Vice(39)
Natalia’s cheeks turn a delicate shade of red. She glances away, fiddling with the strap of her rifle. “Well. She said you were always a bully when you were little. You’d never let her play with you and your friend from next door. You were fiercely protective of her, though. You would never let anyone else pick on her. She told me you were strong and protective. She said you had a dog called Arry that you loved more than anything when you were in school, and that you cried when it got loose and ran away.” She pauses, watching me slyly out of the corner of her eye. “She said you never knew, but your father hit the dog with his car and it died. No one ever told you, because they knew how upset you would be.”
“God damn it. I f*cking knew that dog hadn’t run away.”
She laughs, her voice all silvery and gentle. “And…Laura said that I would like you. She said you were handsome, and that women were always throwing themselves at you, and you never noticed.” Her cheeks have turned an even darker shade of crimson now, and she can’t seem to focus on anything apart from the rifle strap in her hands. “I can see now why she would say that,” she whispers.
“You think I’m handsome?” I’m teasing her, using a playful tone, but it embarrasses her, I think. She throws her head back, tilting her chin at me defiantly.
“And so what? You’d be a liar if you told me you didn’t think I was beautiful. I know you do. I’ve seen the way you look at me.”

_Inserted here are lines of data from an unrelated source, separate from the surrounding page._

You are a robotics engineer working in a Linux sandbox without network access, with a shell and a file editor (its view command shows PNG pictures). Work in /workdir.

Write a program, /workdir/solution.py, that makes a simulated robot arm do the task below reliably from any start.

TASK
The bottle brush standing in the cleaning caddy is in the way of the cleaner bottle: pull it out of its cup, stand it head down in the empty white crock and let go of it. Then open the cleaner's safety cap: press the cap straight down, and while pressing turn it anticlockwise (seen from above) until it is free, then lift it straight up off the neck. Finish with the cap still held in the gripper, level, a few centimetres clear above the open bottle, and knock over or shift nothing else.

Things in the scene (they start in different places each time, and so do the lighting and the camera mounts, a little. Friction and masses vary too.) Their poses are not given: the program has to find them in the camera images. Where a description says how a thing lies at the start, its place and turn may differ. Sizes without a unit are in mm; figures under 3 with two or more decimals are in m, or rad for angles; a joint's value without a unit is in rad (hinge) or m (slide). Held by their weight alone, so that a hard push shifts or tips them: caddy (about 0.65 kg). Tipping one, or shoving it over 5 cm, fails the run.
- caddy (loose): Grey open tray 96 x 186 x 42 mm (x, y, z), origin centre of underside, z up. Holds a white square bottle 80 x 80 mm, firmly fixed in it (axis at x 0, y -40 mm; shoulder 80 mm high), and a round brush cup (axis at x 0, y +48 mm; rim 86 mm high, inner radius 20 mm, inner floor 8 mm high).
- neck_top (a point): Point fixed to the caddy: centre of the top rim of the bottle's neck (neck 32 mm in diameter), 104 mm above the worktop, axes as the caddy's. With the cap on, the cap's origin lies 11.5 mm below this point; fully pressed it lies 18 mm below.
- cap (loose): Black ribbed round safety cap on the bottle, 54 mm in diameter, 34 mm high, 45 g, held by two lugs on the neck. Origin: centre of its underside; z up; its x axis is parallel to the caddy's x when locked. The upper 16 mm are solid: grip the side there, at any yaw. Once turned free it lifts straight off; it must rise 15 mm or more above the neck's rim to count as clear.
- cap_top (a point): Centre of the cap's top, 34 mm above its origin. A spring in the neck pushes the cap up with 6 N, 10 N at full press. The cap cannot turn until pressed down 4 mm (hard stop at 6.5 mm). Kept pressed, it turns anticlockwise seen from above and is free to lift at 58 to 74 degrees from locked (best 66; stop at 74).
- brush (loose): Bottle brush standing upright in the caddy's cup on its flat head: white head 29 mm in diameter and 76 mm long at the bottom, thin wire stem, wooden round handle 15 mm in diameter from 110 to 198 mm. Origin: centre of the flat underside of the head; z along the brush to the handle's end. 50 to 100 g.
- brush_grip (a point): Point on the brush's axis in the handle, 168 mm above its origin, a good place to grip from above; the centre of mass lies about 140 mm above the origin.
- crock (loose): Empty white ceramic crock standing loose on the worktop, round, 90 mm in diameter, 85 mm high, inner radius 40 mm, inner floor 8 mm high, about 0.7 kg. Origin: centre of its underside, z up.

“How do I look at you, Natalia?”
She huffs and puffs, getting herself all flustered, and it’s the most adorable thing I’ve ever seen. “Like you already think you own me. Like I’m already yours, and you’re planning how you want to enjoy me.”
“I’d be lying if I said I hadn’t pictured us f*cking, Natalia, but I’d never think I owned you. One person can’t own another. You can only own someone’s heart, and that has to be given freely in the first place.”
She shuts up. I don’t think she was prepared for me to admit I’ve been fantasizing about her. She must have thought I’d deny it point-blank, but f*ck. What’s the point in that? I’m a cards face-up kind of guy. I don’t like guessing or teasing, and I don’t like wasting time. In the past, being so forthright has gotten me into trouble, lots of trouble, but it’s better to be honest than to hide behind lies all damn day long. I won’t do it. I’d rather be shot down in flames than never know where I stand.
“If my father heard you say you daydream about me like that, he would kill you on the spot,” she says.
“Good thing he’s not around, then.”
“He could be.”
“We’d better lose him, then. Care to lead the way?”
She gives me a rueful smirk, an “okay, wise guy” kind of smirk, but she sets of walking in a northerly direction, shifting her rifle from one shoulder to the other. Walking four feet behind her, I get a stellar view of her ass as her hips swing from side to side, and I have to remind myself that I can’t actually pursue this woman. I f*cking can’t. I’ll lose my dick before I get to exact my revenge for Laura, and then what will I have to live for? No more meaningless sex, and no more jerking off. I might as well be dead, too.
“You can’t go any faster?” Natalia calls over her shoulder. “My grandmother used to move through the forest faster than you.”
“I live in New Mexico. Do you have any idea how rare it is to see a tree there, let alone this many of them, all pressing together trunk to trunk like this?”
“Stop complaining. I know you’re not from New Mexico. You’re from Alabama. They have plenty of trees there. Laura told me. Bayous, too.”
I’m beginning to resent the fact that this woman knows so much about me, when I don’t really know anything about her. Nothing at all, really. Asking questions of her seems unkind, though. Any answers she might be able to give me will inevitably lead back to her father, and I don’t want to upset her unnecessarily. A part of me doesn’t want to hear it, either. She never said the words, but they were there, hanging between us like a motherf*cking noose all the same: her father won’t let another man near her normally. No man…except him. I feel sick to my stomach.
A low rumble of thunder overhead scatters birds from the trees, and I feel it—a shiver of electricity through the air, powerful enough to make the hairs on my arms stand to attention. Natalia looks up, studying the small patch of sky that’s visible through a tiny chink in the canopy overhead.
“It’s time,” she says. “The rain is coming. We’d better find somewhere to wait it out, otherwise we’ll be soaked.”
“I don’t think there are that many watertight buildings out here,” I observe.
“Oh, you’d be surprised.” Grinning, she sets off running, just as her father did earlier. It’s much harder to keep up with her than it was to pace him, though. She’s nimble and small, light on her feet, and I’m a hundred and eighty-five pounds of muscle, packed onto a broad, 6’3” frame. Suffice it to say, I am not graceful or silent as I crash through the undergrowth behind her.
I’m starting to feel the burn in my lungs when the heavens open and the rain begins to fall. Describing this as rain feels misleading. This is more than rain. This is a torrential downpour, so sudden and violent that it’s like being hosed down by riot police. And I should know, I’ve been doused by the five-oh more than once in my lifetime.